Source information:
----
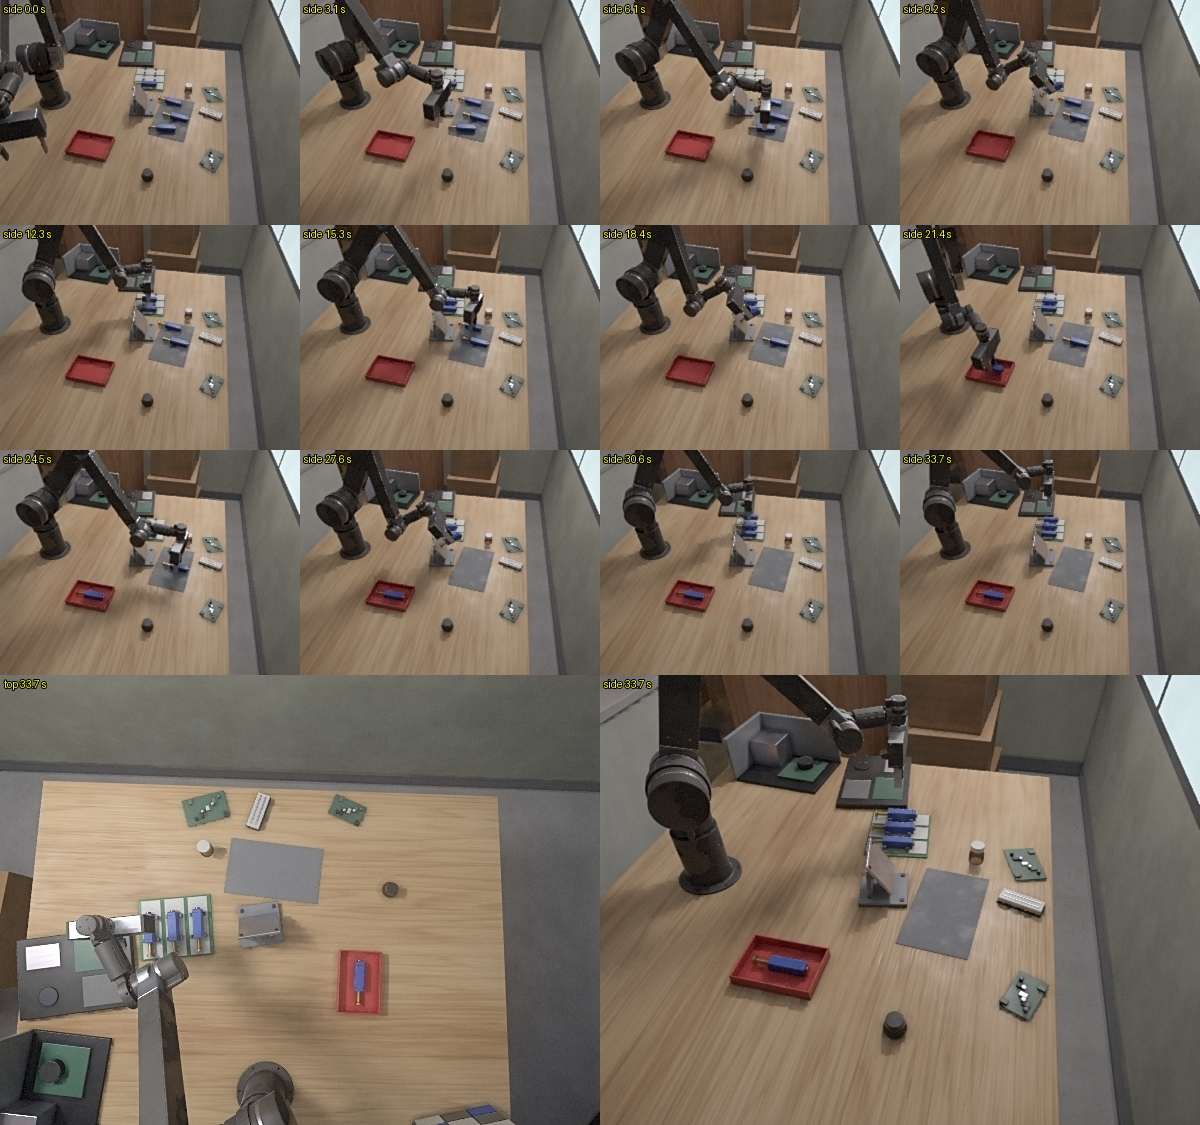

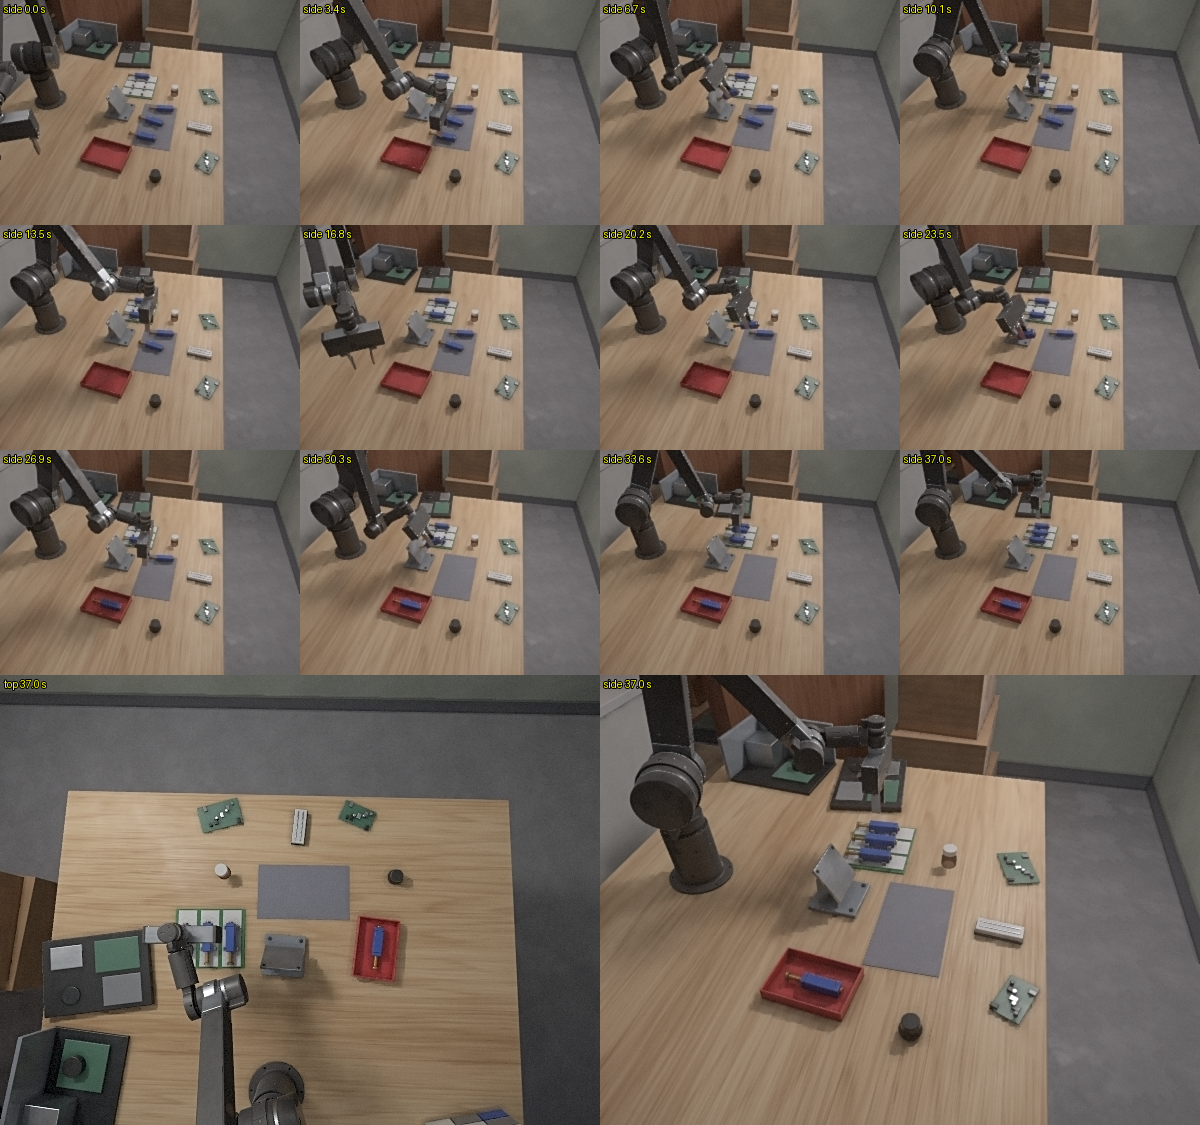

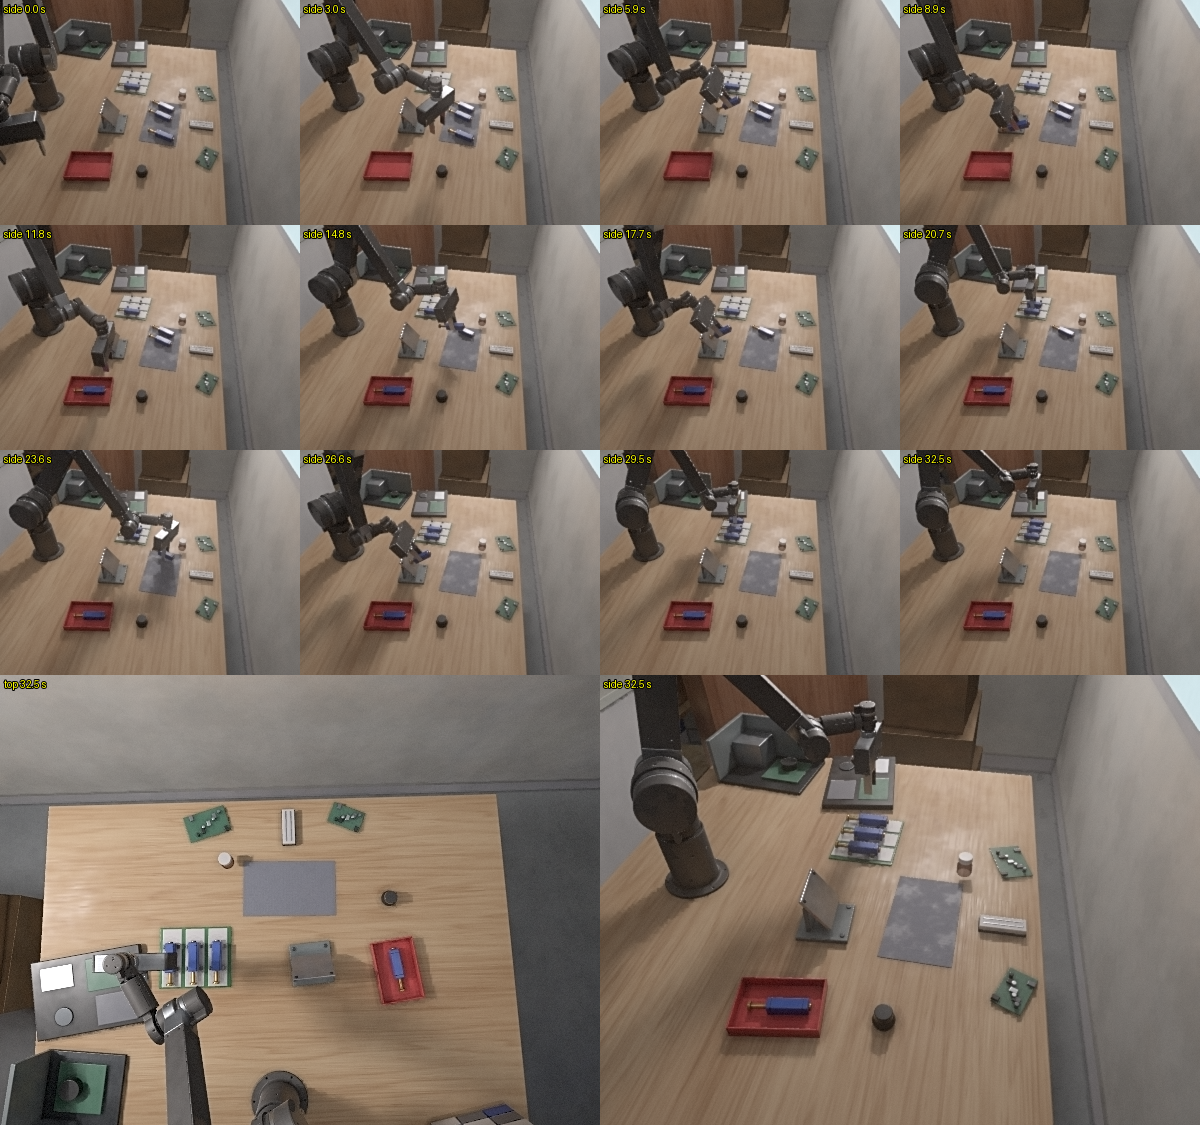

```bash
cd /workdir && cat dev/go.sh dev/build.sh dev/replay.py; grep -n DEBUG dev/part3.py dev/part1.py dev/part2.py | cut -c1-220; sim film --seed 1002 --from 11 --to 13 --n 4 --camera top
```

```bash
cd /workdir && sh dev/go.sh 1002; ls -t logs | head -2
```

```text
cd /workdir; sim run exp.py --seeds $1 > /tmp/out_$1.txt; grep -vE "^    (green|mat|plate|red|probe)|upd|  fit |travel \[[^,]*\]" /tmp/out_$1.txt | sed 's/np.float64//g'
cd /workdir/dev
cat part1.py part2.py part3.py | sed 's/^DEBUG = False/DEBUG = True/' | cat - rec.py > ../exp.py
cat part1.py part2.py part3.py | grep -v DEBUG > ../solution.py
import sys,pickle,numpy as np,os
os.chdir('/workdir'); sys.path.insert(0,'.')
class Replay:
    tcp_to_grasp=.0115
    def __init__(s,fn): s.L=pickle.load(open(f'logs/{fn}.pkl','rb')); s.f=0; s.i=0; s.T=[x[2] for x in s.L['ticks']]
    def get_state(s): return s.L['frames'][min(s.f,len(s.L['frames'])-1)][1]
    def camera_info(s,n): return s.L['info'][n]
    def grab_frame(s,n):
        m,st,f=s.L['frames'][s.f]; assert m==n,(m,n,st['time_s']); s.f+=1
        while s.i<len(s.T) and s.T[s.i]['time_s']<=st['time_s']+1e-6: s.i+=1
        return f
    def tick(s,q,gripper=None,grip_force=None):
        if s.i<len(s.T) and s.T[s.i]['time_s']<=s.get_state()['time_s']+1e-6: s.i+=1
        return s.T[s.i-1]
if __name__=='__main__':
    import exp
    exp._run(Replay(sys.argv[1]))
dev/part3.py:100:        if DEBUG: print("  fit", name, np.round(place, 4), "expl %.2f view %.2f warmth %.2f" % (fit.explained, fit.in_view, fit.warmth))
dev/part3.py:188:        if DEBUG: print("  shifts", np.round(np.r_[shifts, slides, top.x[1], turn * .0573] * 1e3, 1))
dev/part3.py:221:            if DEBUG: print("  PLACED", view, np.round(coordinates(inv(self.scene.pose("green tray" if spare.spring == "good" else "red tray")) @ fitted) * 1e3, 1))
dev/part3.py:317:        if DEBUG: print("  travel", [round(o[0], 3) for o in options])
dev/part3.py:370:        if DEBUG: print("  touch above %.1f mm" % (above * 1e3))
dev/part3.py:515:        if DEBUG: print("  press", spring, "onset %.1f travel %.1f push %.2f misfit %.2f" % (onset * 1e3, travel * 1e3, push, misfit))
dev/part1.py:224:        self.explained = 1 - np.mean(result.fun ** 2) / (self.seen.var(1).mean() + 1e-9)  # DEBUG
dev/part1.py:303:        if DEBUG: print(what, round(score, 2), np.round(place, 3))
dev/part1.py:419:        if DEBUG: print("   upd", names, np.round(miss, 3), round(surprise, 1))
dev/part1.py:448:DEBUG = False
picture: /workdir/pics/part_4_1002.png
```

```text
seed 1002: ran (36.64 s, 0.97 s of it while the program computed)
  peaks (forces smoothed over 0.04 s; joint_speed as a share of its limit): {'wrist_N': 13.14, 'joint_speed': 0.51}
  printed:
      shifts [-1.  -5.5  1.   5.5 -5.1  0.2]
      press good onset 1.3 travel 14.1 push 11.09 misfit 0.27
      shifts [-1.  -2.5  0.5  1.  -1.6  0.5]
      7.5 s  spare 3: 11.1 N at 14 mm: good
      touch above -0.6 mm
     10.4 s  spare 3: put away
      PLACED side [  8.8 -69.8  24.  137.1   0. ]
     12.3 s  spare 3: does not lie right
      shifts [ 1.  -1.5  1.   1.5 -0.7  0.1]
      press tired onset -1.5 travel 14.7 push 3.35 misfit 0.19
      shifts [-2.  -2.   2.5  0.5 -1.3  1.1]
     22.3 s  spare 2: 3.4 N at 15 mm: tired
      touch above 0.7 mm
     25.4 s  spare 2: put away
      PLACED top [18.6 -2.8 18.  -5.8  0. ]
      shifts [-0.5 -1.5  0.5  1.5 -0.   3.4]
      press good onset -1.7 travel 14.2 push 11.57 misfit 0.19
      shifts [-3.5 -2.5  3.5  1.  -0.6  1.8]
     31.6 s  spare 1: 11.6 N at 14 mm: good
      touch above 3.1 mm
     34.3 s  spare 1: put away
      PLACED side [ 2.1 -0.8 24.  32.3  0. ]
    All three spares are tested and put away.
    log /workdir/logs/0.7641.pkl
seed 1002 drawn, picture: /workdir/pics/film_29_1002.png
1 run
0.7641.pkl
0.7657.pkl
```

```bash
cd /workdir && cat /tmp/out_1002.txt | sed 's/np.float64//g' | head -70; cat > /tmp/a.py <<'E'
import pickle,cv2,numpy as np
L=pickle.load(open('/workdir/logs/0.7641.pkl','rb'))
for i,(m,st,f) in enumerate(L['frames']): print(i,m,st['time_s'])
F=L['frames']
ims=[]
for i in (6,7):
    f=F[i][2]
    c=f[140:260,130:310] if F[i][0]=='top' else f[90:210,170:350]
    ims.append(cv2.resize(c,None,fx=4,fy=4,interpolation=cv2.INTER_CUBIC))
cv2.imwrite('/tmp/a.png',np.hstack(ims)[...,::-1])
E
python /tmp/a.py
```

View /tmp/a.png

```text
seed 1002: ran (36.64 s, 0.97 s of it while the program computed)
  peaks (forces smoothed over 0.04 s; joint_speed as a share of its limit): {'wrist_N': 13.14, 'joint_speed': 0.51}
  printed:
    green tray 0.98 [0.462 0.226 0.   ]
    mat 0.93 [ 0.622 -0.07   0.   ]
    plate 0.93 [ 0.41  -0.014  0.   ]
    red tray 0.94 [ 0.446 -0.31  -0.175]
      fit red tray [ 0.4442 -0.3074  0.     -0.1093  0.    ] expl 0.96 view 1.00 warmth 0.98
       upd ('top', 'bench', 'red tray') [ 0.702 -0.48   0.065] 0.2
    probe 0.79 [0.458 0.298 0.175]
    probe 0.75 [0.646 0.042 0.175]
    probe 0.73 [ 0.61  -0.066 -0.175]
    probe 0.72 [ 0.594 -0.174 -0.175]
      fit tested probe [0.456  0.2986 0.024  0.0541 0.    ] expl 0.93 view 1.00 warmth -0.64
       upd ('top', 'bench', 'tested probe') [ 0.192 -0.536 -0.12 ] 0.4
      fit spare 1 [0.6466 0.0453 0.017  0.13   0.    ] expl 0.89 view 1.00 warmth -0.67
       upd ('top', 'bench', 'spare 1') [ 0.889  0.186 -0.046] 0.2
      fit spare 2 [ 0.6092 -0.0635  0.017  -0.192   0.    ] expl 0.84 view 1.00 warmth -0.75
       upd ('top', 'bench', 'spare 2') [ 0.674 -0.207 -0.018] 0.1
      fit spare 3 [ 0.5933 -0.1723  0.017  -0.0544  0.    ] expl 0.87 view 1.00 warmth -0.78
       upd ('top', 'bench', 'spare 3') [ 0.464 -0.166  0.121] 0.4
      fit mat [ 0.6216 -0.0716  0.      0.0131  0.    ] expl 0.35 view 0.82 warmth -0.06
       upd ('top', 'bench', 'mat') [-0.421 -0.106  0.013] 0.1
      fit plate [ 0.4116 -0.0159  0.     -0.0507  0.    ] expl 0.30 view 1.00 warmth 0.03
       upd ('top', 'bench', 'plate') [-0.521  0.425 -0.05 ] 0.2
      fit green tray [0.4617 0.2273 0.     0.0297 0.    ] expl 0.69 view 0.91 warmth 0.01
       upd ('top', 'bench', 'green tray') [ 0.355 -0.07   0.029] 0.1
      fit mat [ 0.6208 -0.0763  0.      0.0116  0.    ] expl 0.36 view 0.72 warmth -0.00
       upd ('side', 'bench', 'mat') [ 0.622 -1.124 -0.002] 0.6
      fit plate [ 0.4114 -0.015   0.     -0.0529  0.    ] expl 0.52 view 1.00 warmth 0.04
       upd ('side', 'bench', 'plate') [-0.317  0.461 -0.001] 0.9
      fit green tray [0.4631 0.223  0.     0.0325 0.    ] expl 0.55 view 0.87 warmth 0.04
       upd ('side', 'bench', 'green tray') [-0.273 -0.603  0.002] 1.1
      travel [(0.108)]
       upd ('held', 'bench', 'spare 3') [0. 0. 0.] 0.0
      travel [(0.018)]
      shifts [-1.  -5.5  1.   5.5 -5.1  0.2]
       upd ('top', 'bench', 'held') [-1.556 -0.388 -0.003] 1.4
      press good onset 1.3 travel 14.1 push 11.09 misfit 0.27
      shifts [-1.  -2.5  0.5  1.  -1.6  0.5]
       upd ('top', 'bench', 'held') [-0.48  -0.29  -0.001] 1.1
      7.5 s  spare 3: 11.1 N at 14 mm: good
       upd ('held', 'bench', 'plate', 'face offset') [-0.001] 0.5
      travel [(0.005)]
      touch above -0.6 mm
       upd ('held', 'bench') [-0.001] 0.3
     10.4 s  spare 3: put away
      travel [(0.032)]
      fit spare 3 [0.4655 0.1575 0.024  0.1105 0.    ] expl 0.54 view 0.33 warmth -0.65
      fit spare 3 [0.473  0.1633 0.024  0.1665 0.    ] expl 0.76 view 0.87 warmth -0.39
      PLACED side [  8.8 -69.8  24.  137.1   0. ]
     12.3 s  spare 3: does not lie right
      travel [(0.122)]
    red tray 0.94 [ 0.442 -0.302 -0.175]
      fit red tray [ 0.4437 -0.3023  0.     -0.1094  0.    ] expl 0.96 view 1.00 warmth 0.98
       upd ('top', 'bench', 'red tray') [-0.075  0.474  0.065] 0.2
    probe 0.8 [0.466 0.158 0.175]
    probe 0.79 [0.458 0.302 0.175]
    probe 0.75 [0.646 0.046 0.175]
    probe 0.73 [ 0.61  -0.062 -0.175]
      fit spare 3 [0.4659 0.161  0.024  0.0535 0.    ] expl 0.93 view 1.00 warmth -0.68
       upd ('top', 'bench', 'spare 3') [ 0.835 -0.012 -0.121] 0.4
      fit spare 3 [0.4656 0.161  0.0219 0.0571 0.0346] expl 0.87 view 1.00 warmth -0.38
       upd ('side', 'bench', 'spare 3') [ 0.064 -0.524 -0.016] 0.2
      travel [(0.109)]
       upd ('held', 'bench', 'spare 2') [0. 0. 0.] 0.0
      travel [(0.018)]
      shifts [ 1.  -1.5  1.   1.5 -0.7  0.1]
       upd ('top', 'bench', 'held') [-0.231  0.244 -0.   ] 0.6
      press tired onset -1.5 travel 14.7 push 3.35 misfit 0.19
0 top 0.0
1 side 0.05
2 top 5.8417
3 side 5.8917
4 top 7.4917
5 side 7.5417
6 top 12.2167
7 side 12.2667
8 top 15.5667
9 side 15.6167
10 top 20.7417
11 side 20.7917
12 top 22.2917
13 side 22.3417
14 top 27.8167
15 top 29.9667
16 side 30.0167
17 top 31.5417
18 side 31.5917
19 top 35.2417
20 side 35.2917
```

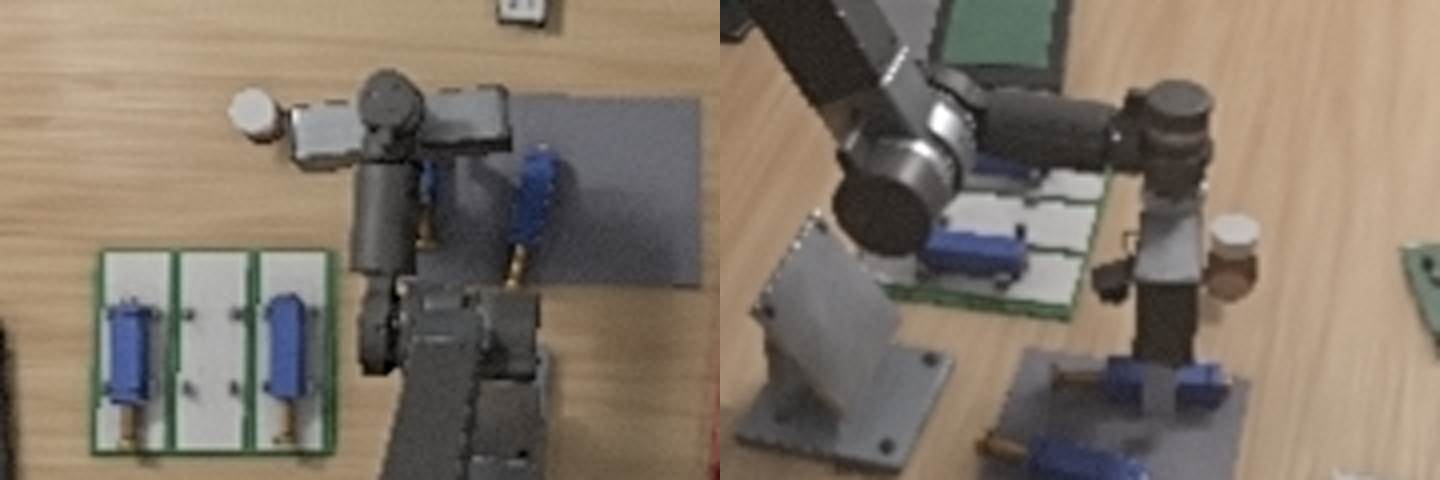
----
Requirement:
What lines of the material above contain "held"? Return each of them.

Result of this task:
       upd ('held', 'bench', 'spare 3') [0. 0. 0.] 0.0
       upd ('top', 'bench', 'held') [-1.556 -0.388 -0.003] 1.4
       upd ('top', 'bench', 'held') [-0.48  -0.29  -0.001] 1.1
       upd ('held', 'bench', 'plate', 'face offset') [-0.001] 0.5
       upd ('held', 'bench') [-0.001] 0.3
       upd ('held', 'bench', 'spare 2') [0. 0. 0.] 0.0
       upd ('top', 'bench', 'held') [-0.231  0.244 -0.   ] 0.6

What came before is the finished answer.